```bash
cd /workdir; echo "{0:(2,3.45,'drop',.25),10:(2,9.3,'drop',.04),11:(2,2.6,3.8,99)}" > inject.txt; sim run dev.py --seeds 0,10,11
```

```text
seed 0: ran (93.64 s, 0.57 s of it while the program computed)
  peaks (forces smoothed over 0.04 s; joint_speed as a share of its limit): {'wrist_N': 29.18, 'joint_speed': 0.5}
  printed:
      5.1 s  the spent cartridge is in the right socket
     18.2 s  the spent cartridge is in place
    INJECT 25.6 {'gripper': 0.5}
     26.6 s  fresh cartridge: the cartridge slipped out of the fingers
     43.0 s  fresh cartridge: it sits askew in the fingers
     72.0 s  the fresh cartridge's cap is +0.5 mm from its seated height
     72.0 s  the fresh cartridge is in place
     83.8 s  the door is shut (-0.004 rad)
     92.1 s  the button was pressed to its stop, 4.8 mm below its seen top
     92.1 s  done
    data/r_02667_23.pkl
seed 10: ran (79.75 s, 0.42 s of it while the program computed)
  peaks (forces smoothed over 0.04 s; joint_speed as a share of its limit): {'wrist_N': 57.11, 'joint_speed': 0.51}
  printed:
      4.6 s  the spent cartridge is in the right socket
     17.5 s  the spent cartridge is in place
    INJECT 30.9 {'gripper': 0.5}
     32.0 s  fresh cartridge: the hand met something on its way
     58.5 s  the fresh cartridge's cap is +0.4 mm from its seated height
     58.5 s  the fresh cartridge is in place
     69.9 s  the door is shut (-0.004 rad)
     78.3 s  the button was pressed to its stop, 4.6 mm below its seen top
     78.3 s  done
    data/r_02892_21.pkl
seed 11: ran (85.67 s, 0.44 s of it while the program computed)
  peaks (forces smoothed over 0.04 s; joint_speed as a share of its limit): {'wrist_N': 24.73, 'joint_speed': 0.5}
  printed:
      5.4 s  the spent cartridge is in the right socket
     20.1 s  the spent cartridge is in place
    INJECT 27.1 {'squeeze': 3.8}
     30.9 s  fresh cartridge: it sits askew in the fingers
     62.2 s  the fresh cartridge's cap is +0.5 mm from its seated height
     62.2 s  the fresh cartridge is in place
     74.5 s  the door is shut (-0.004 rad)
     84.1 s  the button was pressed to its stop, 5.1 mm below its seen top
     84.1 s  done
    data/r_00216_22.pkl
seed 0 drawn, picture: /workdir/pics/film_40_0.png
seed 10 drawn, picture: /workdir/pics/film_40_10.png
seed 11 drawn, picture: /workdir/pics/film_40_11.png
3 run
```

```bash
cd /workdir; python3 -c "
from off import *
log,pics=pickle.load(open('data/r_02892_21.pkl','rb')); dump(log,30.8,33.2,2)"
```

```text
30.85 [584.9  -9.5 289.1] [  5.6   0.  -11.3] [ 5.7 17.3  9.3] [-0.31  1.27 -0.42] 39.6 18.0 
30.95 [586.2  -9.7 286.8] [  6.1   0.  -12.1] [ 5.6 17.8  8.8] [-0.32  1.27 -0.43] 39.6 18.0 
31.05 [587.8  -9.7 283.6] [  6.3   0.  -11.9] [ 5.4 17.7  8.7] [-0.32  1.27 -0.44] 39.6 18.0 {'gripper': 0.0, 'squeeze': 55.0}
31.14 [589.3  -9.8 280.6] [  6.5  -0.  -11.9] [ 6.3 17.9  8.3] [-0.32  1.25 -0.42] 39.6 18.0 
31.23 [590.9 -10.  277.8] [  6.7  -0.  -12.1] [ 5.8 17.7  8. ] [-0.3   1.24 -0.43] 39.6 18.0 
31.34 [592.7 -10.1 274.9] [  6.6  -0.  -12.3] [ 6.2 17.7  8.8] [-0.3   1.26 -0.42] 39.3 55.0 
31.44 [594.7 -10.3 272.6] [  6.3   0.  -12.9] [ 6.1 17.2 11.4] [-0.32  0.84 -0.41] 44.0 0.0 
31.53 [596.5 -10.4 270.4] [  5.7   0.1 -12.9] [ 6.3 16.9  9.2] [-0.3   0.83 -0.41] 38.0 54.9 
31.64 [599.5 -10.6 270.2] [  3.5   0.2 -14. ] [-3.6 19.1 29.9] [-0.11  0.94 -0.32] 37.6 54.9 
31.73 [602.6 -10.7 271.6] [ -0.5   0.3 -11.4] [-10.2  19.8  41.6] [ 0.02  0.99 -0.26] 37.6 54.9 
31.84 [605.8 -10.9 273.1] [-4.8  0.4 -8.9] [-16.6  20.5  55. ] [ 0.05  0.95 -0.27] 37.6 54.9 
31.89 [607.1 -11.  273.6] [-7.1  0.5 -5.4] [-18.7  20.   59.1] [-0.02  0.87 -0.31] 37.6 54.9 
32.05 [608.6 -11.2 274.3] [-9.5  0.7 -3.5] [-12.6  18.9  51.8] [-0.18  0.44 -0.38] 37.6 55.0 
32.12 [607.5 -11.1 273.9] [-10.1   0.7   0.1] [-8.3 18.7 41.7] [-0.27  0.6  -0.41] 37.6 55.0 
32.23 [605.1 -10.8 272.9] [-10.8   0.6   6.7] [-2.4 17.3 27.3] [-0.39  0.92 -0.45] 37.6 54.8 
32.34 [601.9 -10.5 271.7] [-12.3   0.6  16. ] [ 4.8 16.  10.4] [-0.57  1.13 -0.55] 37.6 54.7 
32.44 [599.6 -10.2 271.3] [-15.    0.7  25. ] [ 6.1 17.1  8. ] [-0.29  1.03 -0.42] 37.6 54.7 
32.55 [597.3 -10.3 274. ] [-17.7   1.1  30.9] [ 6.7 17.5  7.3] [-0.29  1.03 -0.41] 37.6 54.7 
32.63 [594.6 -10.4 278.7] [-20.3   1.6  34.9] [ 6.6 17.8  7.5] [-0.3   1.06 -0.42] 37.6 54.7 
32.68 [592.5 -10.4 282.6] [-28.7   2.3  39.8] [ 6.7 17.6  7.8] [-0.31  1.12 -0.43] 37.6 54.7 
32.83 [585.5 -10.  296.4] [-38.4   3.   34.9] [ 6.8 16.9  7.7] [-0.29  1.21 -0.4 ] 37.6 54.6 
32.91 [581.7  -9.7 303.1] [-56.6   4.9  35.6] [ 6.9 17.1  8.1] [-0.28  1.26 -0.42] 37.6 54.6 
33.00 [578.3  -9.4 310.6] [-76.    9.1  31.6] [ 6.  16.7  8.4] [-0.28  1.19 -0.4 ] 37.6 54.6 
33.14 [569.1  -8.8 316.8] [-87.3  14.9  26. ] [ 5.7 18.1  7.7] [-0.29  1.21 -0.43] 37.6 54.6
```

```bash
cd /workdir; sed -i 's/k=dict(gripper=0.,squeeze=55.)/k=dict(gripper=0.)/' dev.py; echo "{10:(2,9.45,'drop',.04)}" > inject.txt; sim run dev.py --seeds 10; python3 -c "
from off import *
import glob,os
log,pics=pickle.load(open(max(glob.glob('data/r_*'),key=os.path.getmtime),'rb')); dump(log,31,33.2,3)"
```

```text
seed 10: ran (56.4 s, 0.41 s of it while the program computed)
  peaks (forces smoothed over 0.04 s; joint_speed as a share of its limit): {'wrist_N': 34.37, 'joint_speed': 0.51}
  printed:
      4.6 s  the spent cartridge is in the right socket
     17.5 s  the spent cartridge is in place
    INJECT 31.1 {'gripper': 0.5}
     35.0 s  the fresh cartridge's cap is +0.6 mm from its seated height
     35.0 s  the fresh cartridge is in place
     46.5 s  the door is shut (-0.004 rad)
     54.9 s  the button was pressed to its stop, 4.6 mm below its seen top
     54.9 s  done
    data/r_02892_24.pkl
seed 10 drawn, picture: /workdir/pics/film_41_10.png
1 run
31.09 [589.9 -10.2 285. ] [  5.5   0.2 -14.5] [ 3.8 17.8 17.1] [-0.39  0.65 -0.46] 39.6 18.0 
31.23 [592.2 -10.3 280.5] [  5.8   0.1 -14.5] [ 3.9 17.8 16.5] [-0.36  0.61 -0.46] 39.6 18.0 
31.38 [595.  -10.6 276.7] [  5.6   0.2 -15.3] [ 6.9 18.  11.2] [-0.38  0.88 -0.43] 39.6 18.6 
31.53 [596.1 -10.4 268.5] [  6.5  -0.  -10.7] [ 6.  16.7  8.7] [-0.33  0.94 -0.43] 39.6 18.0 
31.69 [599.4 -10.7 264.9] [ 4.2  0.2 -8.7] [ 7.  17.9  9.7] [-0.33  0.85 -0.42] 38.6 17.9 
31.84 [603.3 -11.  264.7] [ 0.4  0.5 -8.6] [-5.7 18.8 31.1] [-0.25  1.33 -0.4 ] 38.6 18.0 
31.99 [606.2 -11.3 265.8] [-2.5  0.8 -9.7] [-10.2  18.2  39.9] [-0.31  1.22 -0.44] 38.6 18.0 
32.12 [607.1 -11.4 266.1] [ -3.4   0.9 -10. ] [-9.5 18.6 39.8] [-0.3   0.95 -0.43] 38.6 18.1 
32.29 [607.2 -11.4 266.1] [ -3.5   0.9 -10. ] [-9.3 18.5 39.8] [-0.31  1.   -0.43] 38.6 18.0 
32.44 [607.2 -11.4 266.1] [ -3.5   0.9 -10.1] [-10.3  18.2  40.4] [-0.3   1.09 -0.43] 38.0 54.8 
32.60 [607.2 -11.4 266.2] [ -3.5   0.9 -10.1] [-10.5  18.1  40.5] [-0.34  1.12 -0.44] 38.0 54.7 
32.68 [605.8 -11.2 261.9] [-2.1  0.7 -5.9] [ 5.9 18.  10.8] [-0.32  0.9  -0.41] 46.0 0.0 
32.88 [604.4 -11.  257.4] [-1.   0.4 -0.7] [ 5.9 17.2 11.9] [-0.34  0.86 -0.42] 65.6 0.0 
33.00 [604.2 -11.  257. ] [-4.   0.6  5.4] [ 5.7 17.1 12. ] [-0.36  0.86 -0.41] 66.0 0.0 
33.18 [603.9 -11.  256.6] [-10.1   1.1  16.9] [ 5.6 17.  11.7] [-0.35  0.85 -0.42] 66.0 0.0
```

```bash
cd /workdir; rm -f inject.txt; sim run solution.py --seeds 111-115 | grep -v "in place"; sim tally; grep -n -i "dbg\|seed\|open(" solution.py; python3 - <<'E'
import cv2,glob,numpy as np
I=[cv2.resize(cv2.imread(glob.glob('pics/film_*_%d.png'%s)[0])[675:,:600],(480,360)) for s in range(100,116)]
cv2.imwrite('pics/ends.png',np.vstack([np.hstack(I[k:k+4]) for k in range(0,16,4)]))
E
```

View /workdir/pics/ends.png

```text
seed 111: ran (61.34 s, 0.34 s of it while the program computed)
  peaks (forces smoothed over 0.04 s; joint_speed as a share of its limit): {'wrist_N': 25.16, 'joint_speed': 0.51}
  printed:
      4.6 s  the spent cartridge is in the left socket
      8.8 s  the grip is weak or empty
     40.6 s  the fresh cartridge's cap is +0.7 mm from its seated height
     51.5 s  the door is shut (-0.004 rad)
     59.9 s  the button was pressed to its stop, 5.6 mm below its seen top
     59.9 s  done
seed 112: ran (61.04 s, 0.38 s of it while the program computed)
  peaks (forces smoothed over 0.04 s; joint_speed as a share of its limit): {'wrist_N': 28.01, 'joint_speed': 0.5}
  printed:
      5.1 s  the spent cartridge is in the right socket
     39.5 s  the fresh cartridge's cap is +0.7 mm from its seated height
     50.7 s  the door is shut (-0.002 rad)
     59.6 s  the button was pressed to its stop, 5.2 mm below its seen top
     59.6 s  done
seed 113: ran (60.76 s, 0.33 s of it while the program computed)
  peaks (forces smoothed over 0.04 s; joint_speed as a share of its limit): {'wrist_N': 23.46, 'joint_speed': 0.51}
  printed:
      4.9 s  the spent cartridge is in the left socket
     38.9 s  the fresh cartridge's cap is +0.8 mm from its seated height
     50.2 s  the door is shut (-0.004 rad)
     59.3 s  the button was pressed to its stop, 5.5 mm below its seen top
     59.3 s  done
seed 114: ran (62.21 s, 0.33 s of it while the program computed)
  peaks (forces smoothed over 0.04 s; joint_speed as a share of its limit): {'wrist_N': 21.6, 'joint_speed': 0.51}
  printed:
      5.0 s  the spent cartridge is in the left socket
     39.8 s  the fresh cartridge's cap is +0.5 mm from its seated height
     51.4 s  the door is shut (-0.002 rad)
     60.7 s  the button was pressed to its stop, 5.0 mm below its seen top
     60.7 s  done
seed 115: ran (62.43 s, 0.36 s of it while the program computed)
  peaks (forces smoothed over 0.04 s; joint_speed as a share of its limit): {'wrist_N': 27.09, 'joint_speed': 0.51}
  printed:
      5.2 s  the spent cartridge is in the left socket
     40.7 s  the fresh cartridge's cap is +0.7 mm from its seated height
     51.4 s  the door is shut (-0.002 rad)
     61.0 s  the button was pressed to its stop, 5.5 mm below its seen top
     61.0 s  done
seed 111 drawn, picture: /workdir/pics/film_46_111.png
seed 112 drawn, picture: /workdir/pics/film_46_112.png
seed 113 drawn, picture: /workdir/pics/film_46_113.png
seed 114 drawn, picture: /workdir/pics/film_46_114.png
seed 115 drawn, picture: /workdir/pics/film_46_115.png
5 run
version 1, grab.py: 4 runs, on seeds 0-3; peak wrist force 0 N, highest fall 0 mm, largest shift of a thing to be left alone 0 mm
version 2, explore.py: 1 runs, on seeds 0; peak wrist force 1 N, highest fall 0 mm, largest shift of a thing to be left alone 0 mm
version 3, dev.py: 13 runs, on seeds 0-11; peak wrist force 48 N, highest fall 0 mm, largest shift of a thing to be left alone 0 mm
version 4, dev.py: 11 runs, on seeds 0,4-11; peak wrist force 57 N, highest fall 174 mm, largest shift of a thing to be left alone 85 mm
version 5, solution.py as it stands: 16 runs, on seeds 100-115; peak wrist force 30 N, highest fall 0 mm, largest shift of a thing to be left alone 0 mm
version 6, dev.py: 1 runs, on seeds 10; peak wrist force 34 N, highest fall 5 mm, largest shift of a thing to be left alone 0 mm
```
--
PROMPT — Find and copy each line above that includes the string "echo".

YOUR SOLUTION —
cd /workdir; echo "{0:(2,3.45,'drop',.25),10:(2,9.3,'drop',.04),11:(2,2.6,3.8,99)}" > inject.txt; sim run dev.py --seeds 0,10,11
cd /workdir; sed -i 's/k=dict(gripper=0.,squeeze=55.)/k=dict(gripper=0.)/' dev.py; echo "{10:(2,9.45,'drop',.04)}" > inject.txt; sim run dev.py --seeds 10; python3 -c "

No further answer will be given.